By tracking how fast the dust devils moved, the researchers found wind speeds of up to 44 m/s, or 158 km/h. This is faster than we've ever measured with rovers on the ground—though it's worth noting that the Martian air is so thin that a human would barely even notice a wind of 100 km/h on Mars.

The researchers found that, in most cases, the dust devils were being blown across the landscape faster than our current Mars weather models predicted. In places where wind speeds are higher than expected, there may be more dust being lifted from the ground than we realized.

Like Earth, Mars has seasons. The catalog also highlights that dust devils are most common in the spring and summer of each hemisphere. They last a few minutes and typically happen during the daytime, peaking between about 11:00 and 14:00 local solar time.

This is very similar to what we see on Earth, where dust devils are most common in dry and dusty places in the late morning to early afternoon during the summer months.

Better picture, safer exploration

This kind of big-picture view requires a lot of data, which can't be captured by rovers and landers alone. Until now, our models of Mars's climate have been based on the limited data we have from missions that don't really cover much of the planet's surface.

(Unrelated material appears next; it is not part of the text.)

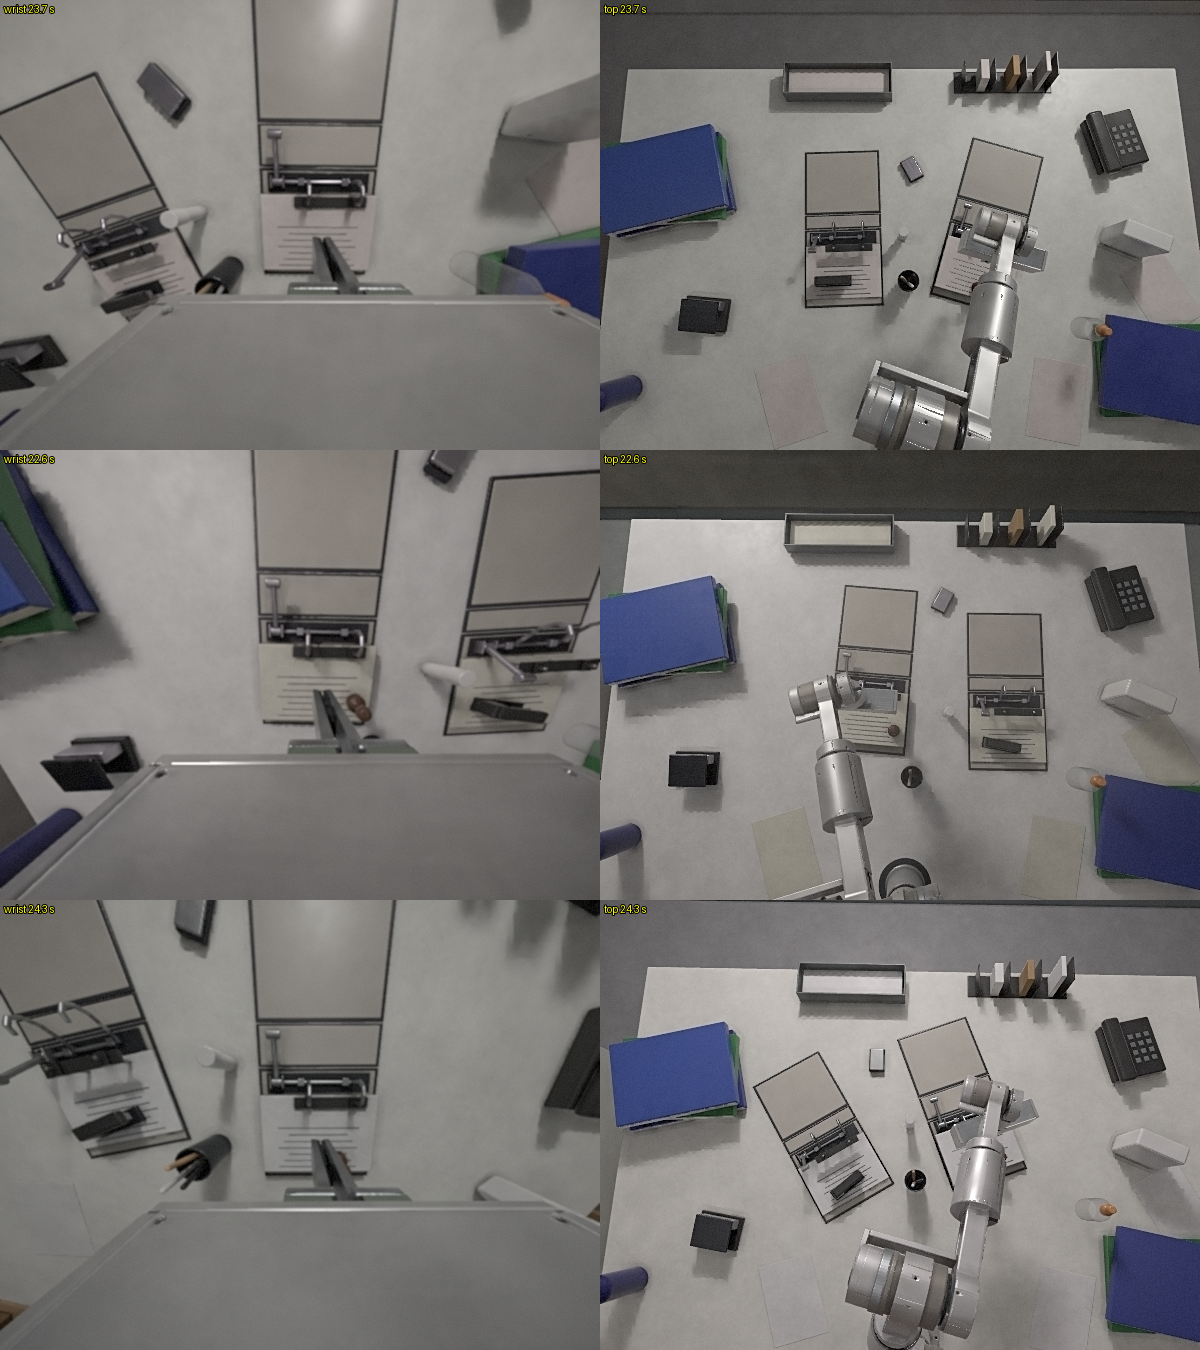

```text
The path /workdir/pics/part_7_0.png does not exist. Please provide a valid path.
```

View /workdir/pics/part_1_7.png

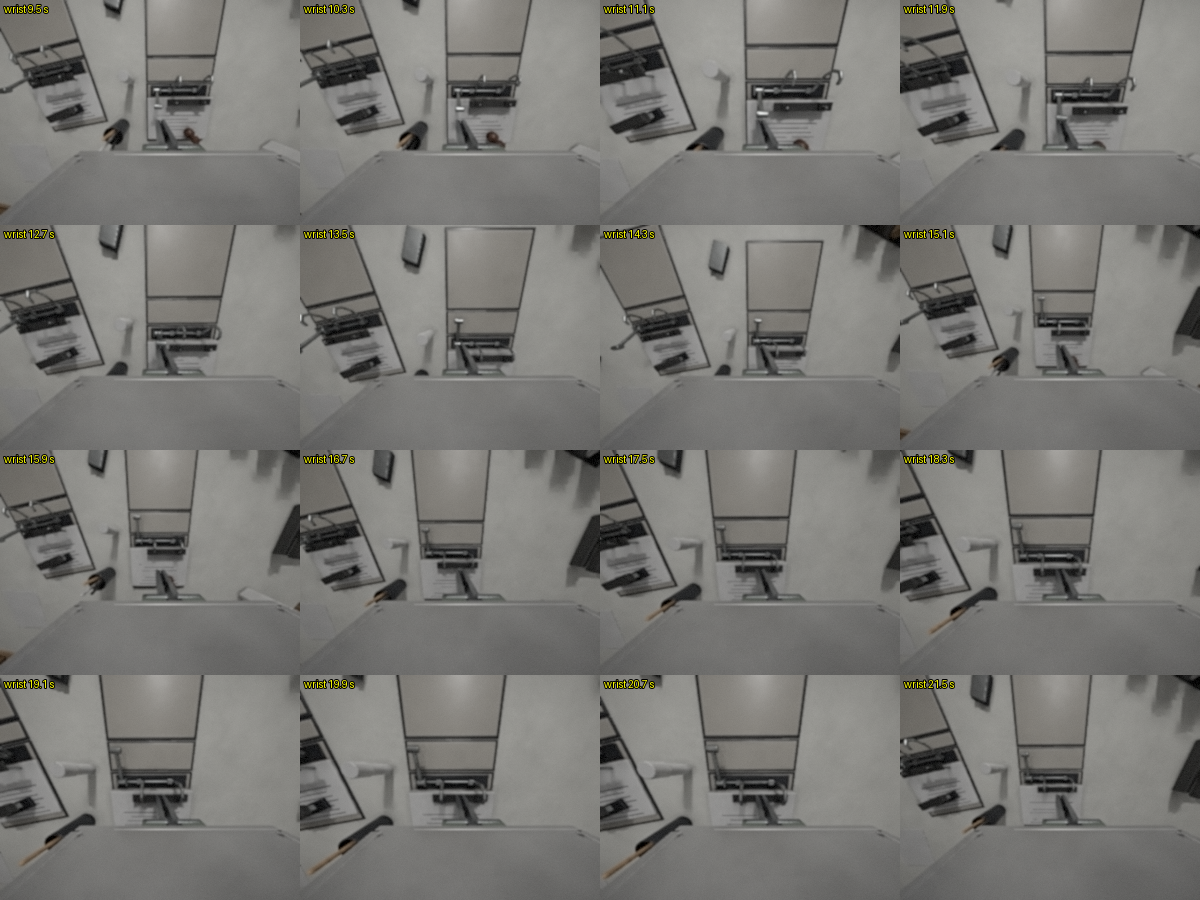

Thanks to this study, we now have lots of new measurements from all over Mars, helping to inform and refine the models. This improves our understanding and predictions of wind patterns around the red planet.

"Information on wind speeds and directions is also really important when planning the arrival of future landers and rovers at Mars," mentions Valentin. "Our measurements could help scientists build up an understanding of wind conditions at a landing site before touchdown, which could help them estimate how much dust might settle on a rover's solar panels—and therefore how often they should self-clean."

We're already using dust information to plan our future missions. Our ExoMars Rosalind Franklin rover is planned to touchdown on Mars in 2030 to avoid landing during the planet's global dust storm season.

Valentin emphasizes that "this catalog of dust devil tracks is already public and anybody can use it for their own research. More entries are being added over time—Mars Express and ExoMars TGO are collecting new images every day."

"Now that we know where dust devils usually happen, we can direct more images to those exact places and times. We are also coordinating the missions to image the same dust devils at the same time, to be able to compare the movement measurements and validate the data."

From noise to gold

Mars Express and ExoMars TGO were never actually designed to measure wind speeds on Mars. Valentin's team made use of a normally unwanted feature of the data to track the dust devils.

For both spacecraft, a single image is created by combining views from separate channels (each channel looks at Mars either in a specific color or from a specific direction—or both). By design, there is a small delay between the views. This delay causes no problems as long as the surface is static. However, it can cause slight 'color offsets' in the final image whenever something is moving, such as clouds and dust devils. These offsets were exactly what the researchers were looking for—in Valentin's words "we turned image noise into valuable scientific measurements."

An imaging sequence from Mars Express combines up to nine image channels taken with a delay of about 7 to 19 seconds between each one. During these delays, any dust devil passing below moves a short distance, allowing the researchers to measure its speed. Because five separate image channels were used in this study, the team could even see how much the dust devil wobbled from left to right, as well as how its speed changed over time.

Images taken with ExoMars TGO's Color and Surface Stereo Imaging System (CaSSIS) combine two views taken either a second (for color images) or 46 seconds (for stereo images) apart. Though we can't see any wobble or acceleration, the extra delay lets us see dust devils moving much further between each image.

"It's great to see researchers using Mars Express and ExoMars TGO for totally unexpected research," says Colin Wilson, ESA project scientist for both missions. "Dust affects everything on Mars—from local weather conditions to how well we can take images from orbit. It's difficult to understate the importance of the dust cycle."